JDRF Houston Gulf Coast Chapter, the local branch of a national nonprofit organization dedicated to type 1 diabetes research, and Amegy Bank of Texas are teaming up for this year’s One Walk Houston.

One Walk Houston will be held on Saturday, Nov. 3, at NRG Stadium. The walk is one of the largest fundraisers for type 1 diabetes that JDRF holds.

According to JDRF Executive Director Rick Byrd, type 1 diabetes (T1D) is an auto immune disease in which a person’s immune system kills off insulin producing cells in the pancreas.
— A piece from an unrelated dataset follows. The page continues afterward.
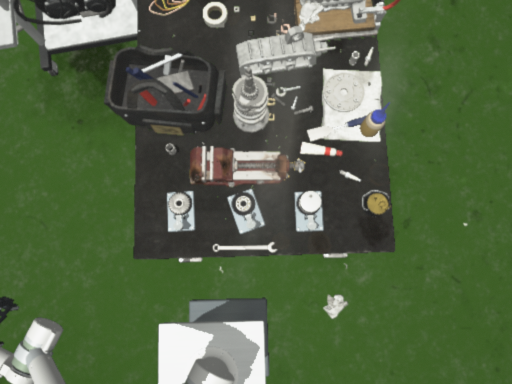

Therefore, the person is insulin dependent and not able to control their blood sugar levels.

“One and a quarter million adults are living with T1D,” Byrd said. “The rate of diagnosis has increased 21 percent between 2001 and 2009. By 2050, five million people are expected to live with T1D.”

Chuck Bowman, Group Executive Vice President, and Amegy Bank’s One Walk Corporate Chair, has been living with T1D since he was 29 years old.

Bowman notes that Amegy Bank has been involved with JDRF in a number of ways dating back to 2004. In addition to partnering for One Walk, the bank was also the corporate honoree for JDRF’s 2014 gala.

“There are so many people that are impacted by diabetes, including many of our employees, and many of our customers. Amegy Bank is a long time community oriented and focused bank. We are a reflection of the community we serve,” Bowman said.

In addition to being diagnosed with T1D himself, Bowman’s daughter was diagnosed at the age of 7.

“It is a very personal thing for me,” Bowman says about being the corporate chair.

Byrd says that there are multiple misconceptions about T1D, including that it is not a juvenile disease, and that it has nothing to do with diets.

“It’s not because you eat way too much sugar. We do not know what triggers it,” Byrd said.

Byrd continues, “People with T1D, using the right forms of treatment and management, can live a healthy, normal life. They have to become their pancreas in a sense, which can be a burden, but there is a lot of people out there living healthy lives.”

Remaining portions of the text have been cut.